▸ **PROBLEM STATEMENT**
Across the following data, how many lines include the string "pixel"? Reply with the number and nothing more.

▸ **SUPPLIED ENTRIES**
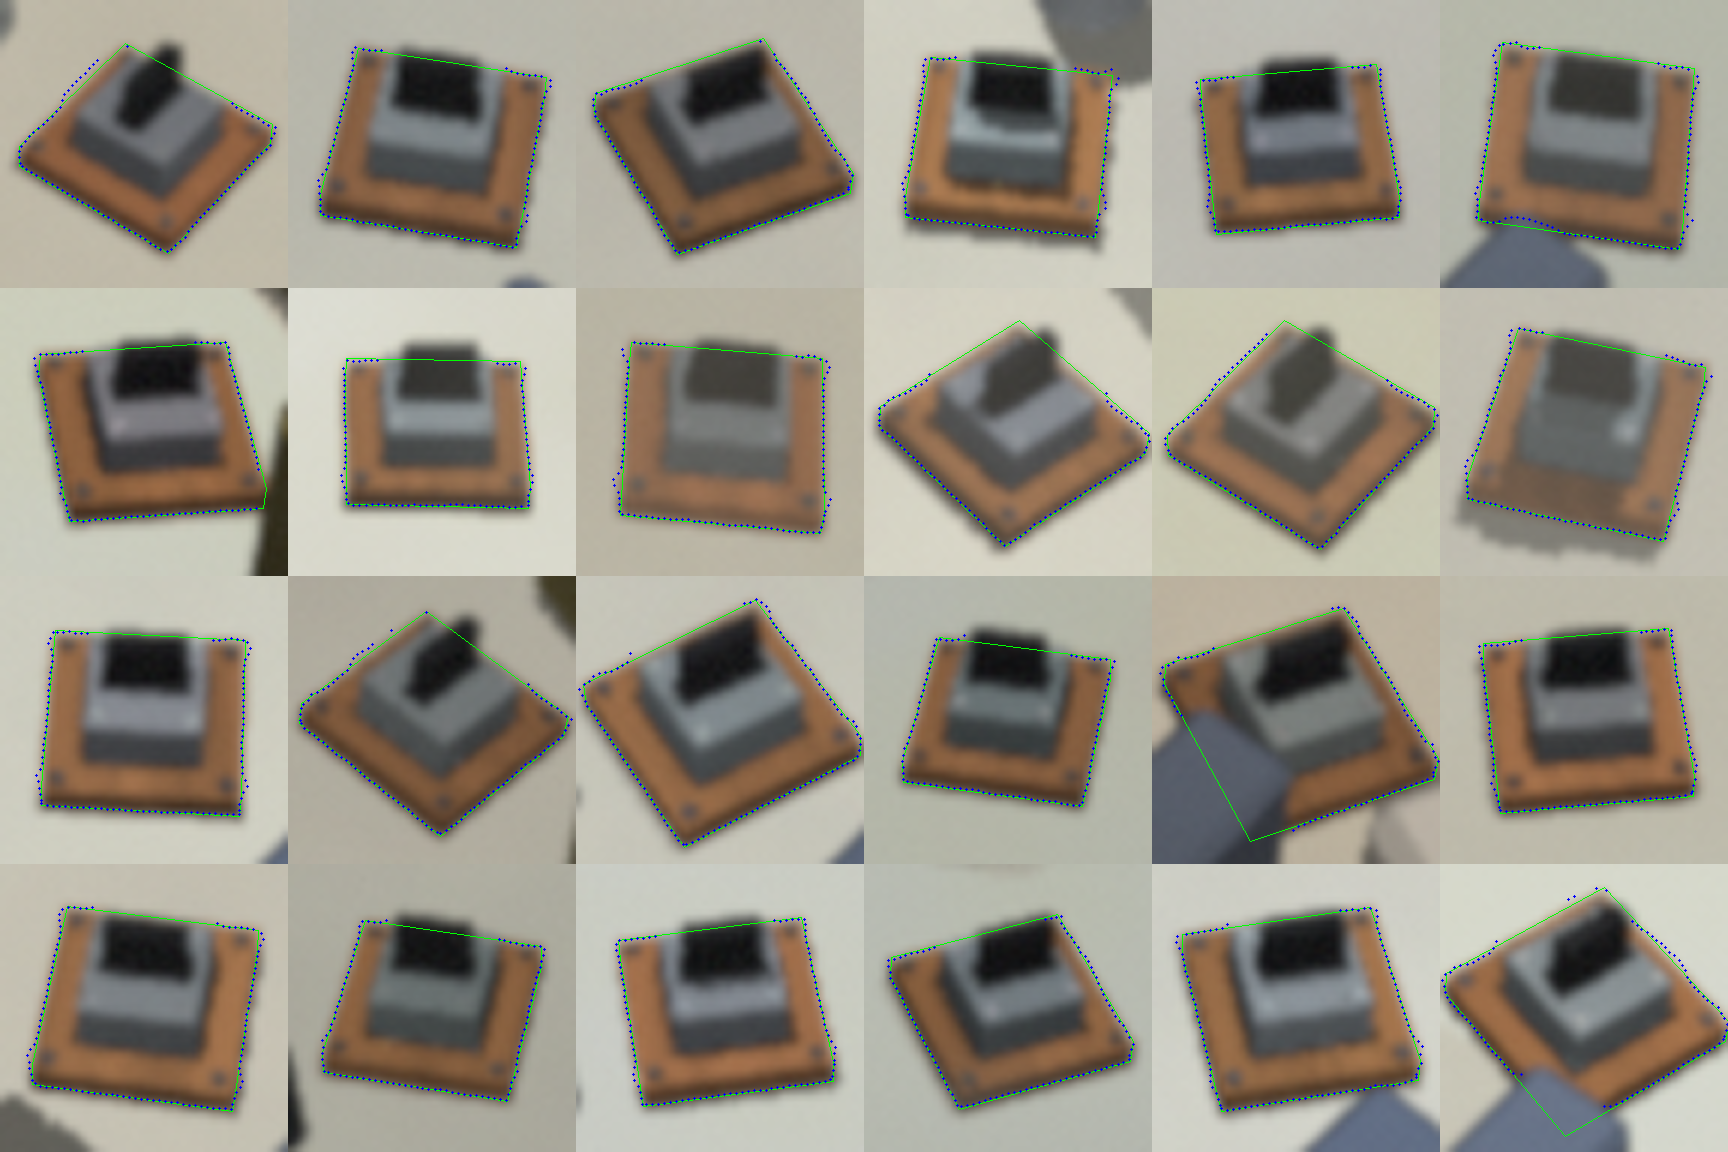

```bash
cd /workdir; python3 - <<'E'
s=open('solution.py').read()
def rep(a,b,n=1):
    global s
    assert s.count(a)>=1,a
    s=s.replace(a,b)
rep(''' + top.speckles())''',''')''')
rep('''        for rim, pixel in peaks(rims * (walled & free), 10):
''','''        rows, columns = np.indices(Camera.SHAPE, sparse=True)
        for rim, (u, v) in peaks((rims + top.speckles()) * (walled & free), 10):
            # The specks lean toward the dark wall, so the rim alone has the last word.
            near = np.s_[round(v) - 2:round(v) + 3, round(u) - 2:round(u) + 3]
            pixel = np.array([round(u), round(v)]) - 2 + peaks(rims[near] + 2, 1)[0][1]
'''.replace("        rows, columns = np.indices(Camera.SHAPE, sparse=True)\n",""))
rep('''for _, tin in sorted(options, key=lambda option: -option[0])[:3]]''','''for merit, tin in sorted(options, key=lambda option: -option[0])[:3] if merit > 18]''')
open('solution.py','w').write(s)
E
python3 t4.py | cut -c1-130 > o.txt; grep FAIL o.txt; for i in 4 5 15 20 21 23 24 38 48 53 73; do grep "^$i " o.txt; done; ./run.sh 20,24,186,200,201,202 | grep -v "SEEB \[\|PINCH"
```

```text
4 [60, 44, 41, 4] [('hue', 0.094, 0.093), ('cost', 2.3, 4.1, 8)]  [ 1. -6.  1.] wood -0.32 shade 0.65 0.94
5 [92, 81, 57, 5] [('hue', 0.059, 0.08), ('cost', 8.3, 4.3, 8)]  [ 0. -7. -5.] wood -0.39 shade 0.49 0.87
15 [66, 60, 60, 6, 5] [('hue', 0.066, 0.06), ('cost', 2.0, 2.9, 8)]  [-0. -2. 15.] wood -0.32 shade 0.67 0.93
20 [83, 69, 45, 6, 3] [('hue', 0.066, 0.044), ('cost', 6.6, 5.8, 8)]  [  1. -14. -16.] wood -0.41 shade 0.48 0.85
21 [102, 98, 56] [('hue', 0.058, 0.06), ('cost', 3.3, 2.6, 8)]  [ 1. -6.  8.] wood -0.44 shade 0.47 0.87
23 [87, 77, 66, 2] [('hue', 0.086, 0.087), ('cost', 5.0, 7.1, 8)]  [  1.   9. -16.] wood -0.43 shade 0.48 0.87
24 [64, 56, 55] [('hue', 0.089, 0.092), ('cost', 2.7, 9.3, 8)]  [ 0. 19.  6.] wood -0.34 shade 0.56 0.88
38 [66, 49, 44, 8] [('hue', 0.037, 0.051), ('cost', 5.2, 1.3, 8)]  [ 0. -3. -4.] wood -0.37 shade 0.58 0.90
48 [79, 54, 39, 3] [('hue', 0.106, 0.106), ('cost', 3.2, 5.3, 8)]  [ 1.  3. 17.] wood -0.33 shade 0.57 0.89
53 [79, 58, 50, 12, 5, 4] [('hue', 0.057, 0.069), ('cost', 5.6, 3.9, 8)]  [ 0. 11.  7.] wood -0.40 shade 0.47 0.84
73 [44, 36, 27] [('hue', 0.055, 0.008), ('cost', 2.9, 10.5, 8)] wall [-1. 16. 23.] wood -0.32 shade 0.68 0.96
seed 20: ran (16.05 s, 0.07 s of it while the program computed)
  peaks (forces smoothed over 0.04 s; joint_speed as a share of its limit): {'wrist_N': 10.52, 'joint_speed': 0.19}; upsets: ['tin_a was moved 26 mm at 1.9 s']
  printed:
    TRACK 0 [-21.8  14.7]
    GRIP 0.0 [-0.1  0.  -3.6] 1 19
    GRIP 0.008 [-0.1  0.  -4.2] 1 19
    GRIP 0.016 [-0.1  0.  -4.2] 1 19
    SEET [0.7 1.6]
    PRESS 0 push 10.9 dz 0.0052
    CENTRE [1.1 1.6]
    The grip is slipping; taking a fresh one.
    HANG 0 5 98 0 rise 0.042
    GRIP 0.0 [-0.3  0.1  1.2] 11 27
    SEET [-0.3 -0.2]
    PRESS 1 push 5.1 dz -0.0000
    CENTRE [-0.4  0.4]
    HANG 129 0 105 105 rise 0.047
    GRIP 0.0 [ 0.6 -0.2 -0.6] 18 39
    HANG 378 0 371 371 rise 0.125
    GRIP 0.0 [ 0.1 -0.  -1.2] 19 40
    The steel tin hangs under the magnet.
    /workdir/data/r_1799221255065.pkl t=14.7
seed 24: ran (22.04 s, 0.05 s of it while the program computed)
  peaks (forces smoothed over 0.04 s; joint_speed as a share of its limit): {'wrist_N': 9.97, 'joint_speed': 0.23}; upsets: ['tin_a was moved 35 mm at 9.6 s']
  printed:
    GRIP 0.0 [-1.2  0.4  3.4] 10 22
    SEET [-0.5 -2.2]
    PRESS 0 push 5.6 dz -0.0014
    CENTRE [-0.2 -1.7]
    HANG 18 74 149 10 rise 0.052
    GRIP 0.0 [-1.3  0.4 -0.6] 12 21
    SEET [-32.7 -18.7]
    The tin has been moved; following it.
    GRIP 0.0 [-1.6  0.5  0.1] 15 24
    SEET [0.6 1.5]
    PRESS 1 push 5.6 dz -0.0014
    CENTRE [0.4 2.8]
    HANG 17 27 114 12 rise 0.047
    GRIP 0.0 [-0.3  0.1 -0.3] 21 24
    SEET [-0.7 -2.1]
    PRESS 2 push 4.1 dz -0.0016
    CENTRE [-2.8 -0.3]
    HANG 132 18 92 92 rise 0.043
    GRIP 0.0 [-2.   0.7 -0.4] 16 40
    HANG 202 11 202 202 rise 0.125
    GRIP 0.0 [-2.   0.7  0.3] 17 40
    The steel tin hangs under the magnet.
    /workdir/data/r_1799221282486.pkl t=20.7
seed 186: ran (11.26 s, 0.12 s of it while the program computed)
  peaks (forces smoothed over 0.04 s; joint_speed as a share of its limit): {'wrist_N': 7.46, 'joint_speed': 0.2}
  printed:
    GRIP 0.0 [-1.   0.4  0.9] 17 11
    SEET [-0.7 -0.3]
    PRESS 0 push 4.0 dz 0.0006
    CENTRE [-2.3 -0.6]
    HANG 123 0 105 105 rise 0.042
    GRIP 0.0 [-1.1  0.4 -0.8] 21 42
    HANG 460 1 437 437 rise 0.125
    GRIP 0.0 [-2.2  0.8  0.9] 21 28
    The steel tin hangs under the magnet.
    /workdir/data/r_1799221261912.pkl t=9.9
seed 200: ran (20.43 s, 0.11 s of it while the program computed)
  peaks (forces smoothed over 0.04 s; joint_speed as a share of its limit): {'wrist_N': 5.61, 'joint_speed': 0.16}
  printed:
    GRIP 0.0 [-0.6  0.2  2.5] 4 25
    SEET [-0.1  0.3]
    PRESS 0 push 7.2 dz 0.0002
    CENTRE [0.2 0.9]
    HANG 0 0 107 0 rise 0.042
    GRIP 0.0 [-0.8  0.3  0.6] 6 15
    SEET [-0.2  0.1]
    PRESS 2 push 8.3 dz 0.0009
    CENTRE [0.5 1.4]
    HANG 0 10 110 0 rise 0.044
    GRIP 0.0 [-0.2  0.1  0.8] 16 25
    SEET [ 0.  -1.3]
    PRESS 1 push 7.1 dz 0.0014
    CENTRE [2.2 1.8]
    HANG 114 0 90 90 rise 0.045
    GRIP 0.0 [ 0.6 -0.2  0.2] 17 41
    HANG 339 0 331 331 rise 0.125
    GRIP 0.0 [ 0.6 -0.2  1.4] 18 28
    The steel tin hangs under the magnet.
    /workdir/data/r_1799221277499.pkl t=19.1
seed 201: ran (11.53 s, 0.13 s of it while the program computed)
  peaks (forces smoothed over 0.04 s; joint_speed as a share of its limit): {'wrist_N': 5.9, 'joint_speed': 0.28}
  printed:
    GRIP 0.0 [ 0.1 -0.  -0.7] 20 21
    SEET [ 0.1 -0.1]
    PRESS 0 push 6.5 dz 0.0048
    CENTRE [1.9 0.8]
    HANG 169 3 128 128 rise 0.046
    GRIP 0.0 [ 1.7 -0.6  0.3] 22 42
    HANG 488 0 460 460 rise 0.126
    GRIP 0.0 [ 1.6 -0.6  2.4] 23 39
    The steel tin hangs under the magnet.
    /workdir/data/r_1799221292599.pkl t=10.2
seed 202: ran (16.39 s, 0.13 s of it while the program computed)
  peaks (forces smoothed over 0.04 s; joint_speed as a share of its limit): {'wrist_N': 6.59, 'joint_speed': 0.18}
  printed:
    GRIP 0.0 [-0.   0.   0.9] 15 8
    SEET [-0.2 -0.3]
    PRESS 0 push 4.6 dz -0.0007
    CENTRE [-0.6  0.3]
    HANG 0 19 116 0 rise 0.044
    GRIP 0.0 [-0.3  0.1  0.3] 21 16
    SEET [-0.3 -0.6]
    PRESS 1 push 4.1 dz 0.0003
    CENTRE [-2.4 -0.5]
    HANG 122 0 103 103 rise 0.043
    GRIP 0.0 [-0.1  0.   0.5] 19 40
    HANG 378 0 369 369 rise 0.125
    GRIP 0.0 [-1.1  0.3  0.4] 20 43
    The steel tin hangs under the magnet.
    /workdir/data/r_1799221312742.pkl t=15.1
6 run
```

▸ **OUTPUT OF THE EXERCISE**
2